Rudolf A. Kristof, Georg Neuloh, Lioba Redel, Dietrich Klingmüller and Johannes Schramm
Object. The suppression of growth hormone (GH) to less than 1 µg/L during the oral glucose tolerance test (OGTT) is generally considered to be the standard for the assessment of biochemical remission of GH excess following surgery for GH-secreting pituitary adenomas. In this study the authors examine the reliability of the results of the early postoperative OGTT (epOGTT) in indicating remission or persistence of active acromegaly.
Methods. Data from the case files of 67 consecutive patients who underwent surgery for the first time for GH-secreting pituitary adenomas were reviewed retrospectively.

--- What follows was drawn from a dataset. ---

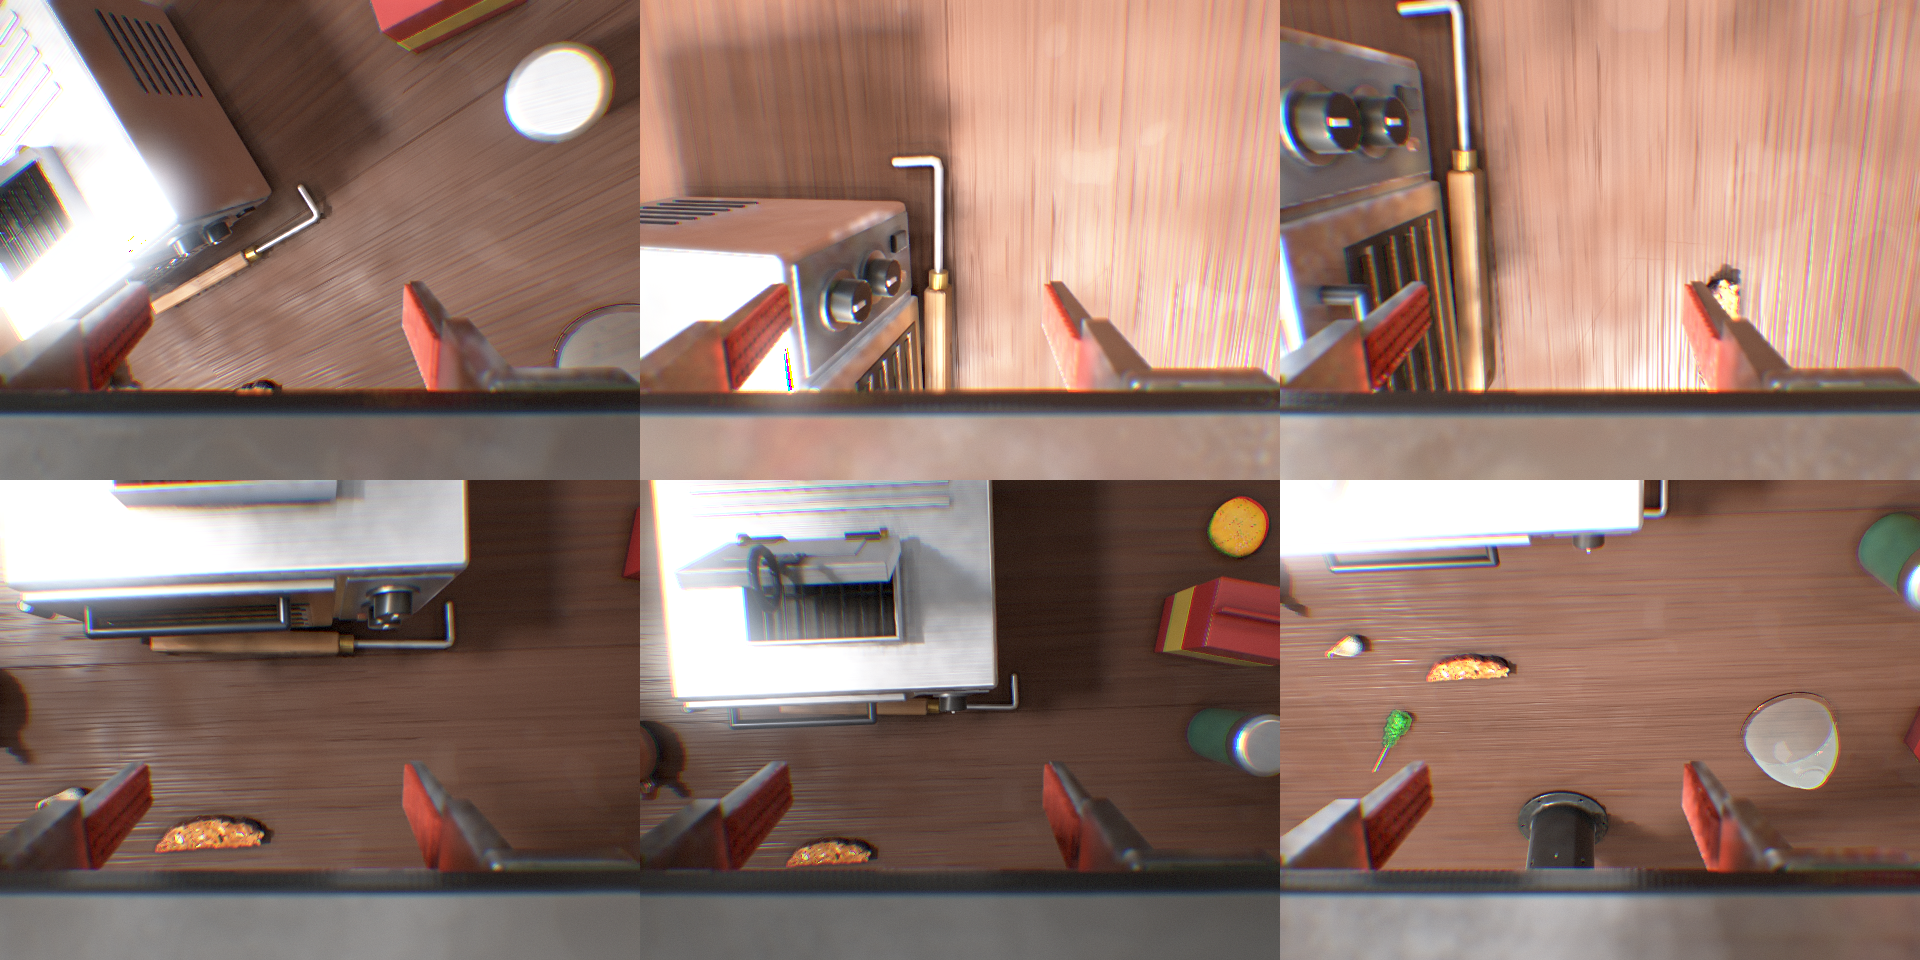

Definitive remission of acromegaly was considered to be present if, without adjuvant therapy and at the most recent follow-up examination, GH was suppressed to less than 1 µg/L during the OGTT, the level of insulin-like growth factor—I (IGF-I) was within normal limits, and there was no clinical or magnetic resonance imaging evidence of persisting disease. The results of the epOGTT (obtained during the 2nd postoperative week) and the 3-month-postoperative OGTT (3mpOGTT) were compared with the patient's outcome at the most recent follow-up examination. A highly sensitive (≤ 0.3 µg/L) immunoradiometric assay for GH and a highly sensitive (≤ 32 µg/L) radioimmunoassay for IGF-I were used.

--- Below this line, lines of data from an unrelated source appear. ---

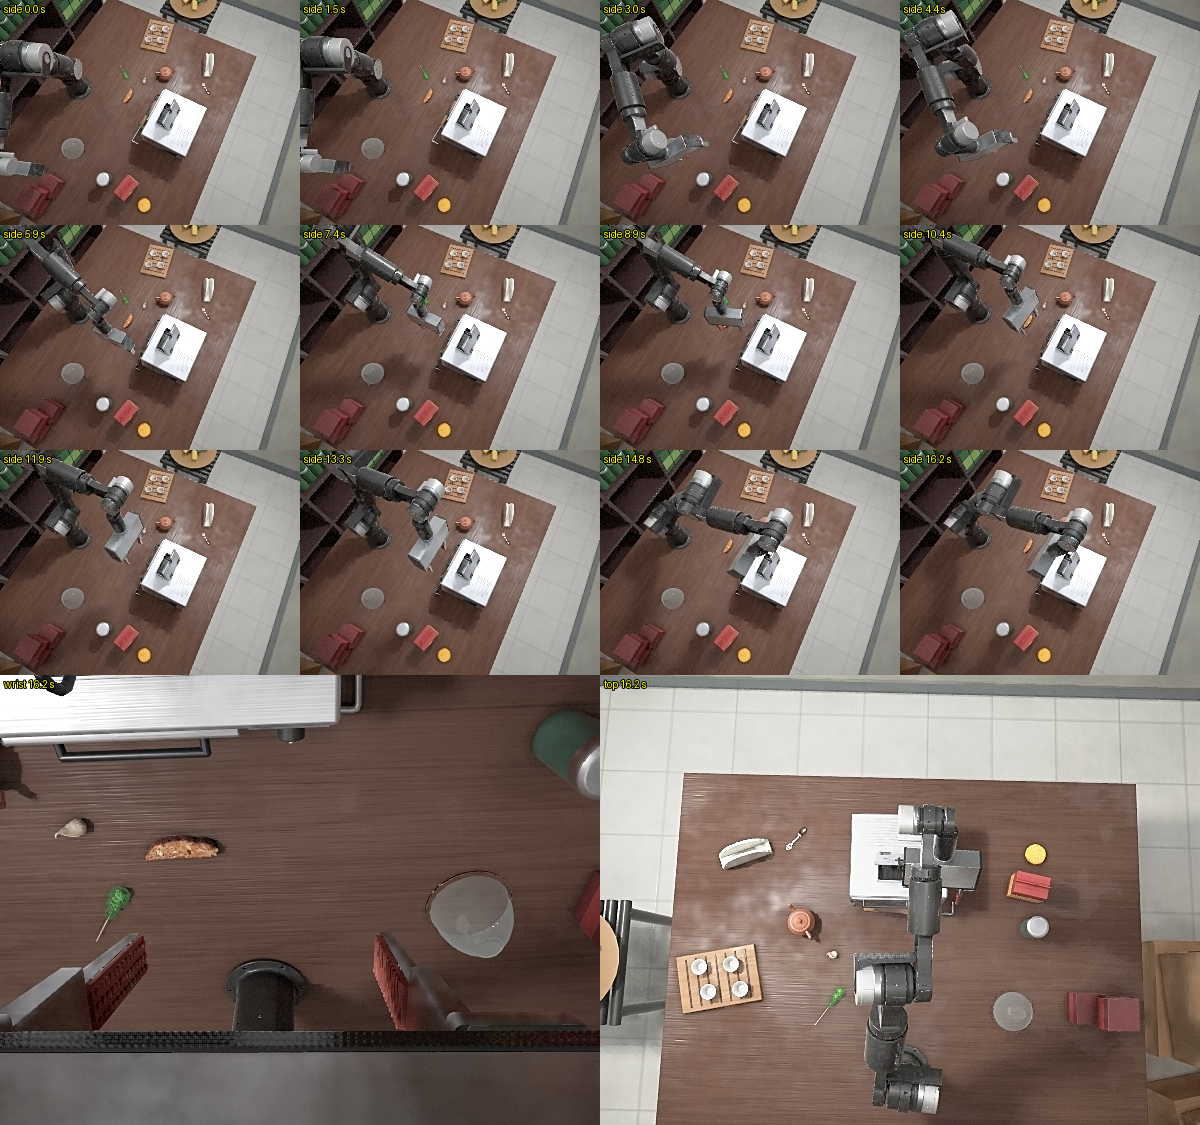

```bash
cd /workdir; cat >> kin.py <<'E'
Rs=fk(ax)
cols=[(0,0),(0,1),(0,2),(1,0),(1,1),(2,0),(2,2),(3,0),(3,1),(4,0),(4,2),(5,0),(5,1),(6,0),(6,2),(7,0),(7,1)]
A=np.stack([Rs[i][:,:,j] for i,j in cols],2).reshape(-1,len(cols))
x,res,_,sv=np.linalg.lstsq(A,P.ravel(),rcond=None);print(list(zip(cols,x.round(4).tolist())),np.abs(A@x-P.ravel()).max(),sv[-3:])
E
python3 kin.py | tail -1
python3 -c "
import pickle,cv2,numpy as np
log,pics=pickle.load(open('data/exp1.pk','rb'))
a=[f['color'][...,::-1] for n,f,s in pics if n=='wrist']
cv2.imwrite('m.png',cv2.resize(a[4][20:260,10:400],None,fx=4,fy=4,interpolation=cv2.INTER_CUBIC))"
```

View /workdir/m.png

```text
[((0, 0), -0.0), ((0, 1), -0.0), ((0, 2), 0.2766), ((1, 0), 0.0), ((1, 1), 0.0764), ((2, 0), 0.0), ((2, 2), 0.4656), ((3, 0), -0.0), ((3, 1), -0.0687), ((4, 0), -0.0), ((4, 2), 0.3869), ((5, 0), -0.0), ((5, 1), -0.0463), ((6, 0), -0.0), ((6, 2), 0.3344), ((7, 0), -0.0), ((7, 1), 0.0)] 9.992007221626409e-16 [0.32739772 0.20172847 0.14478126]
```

Correct epOGTT findings were noted in 83.6% of the patients: correct normal results (definitive remission of acromegaly) in 55.2% and correct pathological results (persisting acromegaly) in 28.3% of the patients. The rate of false findings was 16.4%: false normal results in 1.5% and false pathological results in 14.9% of the patients. The rate of correct 3mpOGTT findings increased to 98.5%: correct normal results in 68.6% and correct pathological ones in 29.8% of the patients. A false (false pathological) 3pmOGTT result occurred in only one patient (1.5%). At the most recent follow-up examinations (median 3.6 years) all OGTT findings were correct: correct normal results in 70.1% and correct pathological results in 29.9% of the patients. An intact adenopituitary function was associated (p = 0.04) with the occurrence of false epOGTT findings.
Conclusions. The high rate of false results, 16.4% for the epOGTT, declined significantly to 1.5% 3 months postoperatively and to 0% at the most recent follow-up examination. The OGTT appears to be more reliable at 3 months postoperatively. Unless there is obvious evidence of persisting disease following surgery for GH-secreting pituitary adenomas, adjuvant therapy should be delayed for 3 months postoperatively to avoid subjecting the patient to superfluous treatment.